第3章 想い 【*R18表記あり注意*】
「化粧とは、珍しいな。」
「///……姉様達に無理にされたんです。あまり見ないでください。」
ひいろが恥ずかしそうに頬を染め、下を向く。仕事先の女達に遊ばれたのか。
確かにひいろは化粧のしがいがあるのだろう。少しの化粧で艶やかになり、男を惹き付ける。普段が地味な分、その変化に驚かされる。
俺はなるべくいつもと同じ顔をして、ひいろを胸の中から離す。ひいろが落とした包みを拾い上げると、割れた絵皿が、がしゃがしゃと音を立てる。
「番頭はどうした。迎えに来るのだろう?」
「はい……そのはずなんですけど……」
そんな話をしているうちに、何かを思い出したのか、ひいろの瞳が揺れ動く。
「私、帰らないと。

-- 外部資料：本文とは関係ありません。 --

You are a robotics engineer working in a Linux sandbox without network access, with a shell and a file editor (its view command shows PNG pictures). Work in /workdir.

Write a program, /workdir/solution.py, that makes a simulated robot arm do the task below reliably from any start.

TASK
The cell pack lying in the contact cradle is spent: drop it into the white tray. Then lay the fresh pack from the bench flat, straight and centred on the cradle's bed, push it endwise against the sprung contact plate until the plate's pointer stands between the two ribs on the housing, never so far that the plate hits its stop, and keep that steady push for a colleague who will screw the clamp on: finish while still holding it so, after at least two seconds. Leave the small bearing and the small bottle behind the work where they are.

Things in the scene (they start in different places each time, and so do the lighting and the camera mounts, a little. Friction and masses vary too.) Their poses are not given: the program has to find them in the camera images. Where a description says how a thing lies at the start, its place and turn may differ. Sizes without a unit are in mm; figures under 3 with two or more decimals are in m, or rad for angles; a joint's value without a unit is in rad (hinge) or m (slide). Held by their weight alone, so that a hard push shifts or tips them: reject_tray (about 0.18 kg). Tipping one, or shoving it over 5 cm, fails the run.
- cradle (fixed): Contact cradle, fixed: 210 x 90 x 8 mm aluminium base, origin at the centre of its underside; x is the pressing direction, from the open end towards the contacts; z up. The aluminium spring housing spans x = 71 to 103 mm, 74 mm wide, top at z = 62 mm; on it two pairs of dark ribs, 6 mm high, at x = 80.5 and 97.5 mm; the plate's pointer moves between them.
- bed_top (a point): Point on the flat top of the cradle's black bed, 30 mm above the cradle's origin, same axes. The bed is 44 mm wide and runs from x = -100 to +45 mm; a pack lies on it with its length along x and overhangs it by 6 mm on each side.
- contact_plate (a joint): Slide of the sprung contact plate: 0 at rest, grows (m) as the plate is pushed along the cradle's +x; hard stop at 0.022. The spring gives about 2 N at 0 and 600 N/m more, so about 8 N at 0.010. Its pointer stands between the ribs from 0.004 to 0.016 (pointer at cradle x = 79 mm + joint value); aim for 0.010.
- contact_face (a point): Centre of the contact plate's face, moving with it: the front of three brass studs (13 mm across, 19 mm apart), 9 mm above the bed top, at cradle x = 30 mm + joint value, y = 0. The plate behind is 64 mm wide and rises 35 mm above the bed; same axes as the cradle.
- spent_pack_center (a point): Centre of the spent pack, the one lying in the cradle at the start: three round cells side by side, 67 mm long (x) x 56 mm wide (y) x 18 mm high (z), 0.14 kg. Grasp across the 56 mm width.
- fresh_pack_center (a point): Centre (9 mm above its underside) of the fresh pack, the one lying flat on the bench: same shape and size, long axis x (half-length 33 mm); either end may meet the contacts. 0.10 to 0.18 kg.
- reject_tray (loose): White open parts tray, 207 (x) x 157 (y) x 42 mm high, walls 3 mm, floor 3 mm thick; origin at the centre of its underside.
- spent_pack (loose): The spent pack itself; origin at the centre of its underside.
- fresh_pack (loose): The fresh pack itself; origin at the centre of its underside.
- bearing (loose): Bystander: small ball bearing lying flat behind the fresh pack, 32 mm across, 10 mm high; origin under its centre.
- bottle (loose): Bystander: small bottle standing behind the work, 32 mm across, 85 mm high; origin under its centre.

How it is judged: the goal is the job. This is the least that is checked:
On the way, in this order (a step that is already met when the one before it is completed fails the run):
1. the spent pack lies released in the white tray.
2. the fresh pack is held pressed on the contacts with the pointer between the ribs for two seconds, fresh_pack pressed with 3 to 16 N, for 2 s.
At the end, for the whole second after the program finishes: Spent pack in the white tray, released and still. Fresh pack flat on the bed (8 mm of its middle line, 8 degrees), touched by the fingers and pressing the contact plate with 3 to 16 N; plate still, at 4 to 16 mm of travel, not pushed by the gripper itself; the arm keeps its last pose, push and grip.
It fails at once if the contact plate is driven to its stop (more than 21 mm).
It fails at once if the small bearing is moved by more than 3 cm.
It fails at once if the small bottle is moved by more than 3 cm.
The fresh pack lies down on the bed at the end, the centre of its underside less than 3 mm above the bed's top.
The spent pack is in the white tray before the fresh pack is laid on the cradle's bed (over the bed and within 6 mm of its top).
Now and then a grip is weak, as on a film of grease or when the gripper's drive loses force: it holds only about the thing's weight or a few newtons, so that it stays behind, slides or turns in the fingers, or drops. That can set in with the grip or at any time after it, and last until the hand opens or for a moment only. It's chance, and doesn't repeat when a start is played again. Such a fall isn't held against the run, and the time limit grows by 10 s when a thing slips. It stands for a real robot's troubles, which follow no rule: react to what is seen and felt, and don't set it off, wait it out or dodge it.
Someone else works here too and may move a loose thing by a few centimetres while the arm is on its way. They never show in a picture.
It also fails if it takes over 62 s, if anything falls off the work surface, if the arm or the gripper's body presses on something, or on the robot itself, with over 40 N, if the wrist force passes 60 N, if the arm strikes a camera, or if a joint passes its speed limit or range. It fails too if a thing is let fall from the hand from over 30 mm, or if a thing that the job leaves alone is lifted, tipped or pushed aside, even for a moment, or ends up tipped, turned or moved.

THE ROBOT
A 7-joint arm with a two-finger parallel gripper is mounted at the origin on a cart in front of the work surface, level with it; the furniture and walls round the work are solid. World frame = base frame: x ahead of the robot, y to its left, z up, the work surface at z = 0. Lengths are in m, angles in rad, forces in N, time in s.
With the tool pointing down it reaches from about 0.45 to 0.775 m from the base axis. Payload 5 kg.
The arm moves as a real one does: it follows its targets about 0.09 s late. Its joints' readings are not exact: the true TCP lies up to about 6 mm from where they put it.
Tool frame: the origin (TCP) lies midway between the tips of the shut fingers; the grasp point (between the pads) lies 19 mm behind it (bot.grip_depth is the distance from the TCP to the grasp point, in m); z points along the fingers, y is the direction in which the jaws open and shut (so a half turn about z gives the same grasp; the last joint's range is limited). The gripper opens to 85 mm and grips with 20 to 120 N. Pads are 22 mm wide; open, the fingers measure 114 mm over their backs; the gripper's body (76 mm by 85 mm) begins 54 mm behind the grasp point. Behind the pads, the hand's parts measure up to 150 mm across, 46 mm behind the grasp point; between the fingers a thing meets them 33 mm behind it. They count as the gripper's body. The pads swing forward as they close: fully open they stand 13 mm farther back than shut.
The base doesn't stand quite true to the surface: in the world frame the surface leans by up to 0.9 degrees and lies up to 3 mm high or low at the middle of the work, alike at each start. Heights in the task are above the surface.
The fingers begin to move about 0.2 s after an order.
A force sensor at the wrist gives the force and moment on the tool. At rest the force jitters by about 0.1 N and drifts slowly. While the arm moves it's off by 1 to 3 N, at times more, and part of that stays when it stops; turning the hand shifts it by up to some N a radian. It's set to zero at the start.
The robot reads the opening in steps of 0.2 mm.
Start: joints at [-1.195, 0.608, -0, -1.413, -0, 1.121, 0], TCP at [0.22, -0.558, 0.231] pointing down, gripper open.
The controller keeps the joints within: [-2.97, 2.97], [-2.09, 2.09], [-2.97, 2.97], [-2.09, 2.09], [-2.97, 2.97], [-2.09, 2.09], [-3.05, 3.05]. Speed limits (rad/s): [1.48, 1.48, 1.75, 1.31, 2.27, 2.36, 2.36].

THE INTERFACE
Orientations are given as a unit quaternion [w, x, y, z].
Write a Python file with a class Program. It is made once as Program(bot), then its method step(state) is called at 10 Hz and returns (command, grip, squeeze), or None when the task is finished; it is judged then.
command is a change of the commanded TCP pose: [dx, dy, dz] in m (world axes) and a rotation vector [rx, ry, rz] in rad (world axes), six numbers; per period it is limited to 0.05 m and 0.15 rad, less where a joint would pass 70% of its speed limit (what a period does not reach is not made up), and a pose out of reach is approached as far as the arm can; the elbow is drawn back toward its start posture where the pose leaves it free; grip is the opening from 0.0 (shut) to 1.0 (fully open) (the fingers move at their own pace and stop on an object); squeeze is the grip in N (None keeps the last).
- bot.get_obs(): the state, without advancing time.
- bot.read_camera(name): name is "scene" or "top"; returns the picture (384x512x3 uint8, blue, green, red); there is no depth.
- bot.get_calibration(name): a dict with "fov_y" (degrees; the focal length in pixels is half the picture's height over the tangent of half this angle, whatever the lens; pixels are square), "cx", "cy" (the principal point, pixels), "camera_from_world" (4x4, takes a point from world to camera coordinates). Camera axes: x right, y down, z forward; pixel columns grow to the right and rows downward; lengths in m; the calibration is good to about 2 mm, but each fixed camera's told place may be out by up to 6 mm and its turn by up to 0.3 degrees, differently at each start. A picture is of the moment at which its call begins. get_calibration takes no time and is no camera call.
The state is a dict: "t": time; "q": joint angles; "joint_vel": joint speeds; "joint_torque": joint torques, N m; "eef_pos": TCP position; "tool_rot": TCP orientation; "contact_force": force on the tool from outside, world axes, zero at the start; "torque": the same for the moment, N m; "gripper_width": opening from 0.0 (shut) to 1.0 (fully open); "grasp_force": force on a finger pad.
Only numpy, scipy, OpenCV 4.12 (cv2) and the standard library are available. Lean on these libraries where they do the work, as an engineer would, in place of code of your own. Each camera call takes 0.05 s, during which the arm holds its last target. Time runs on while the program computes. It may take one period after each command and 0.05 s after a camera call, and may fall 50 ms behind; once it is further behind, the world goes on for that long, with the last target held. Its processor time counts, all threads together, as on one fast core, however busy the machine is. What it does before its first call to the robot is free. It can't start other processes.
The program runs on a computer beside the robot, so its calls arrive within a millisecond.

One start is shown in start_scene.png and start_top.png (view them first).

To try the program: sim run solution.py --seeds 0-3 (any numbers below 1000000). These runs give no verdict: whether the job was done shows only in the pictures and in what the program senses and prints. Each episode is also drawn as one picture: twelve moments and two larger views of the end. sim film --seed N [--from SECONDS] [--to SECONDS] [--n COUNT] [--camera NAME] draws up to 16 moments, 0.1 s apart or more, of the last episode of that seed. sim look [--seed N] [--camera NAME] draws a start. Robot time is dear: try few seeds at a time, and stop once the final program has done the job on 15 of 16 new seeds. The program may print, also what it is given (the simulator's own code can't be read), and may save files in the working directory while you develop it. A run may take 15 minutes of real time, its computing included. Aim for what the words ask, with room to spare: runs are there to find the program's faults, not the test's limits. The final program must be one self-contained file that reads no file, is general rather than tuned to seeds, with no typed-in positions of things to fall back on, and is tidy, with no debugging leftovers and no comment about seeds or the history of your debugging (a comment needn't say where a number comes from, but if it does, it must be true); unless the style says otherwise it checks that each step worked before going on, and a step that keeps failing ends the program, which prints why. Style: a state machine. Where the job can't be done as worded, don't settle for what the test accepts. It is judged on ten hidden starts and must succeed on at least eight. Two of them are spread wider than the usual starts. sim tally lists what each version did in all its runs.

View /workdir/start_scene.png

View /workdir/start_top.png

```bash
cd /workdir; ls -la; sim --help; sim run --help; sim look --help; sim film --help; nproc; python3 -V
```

早く、早く帰らないと……」
俺の持つ包みを受取りながら、ひいろが呟く。
「急いで帰るなら、俺が………」
「早くしないと、家康様が……」
俺の声は聞こえていないのか、小さな声で家康の名を呟きながら、ひいろは焦ったように駆け出そうする。
俺はとっさにひいろの腕をとると、振り向いたひいろと眼が合う。少し頬を染め、困ったようなその顔は、愛しいものを想う女の顔だった。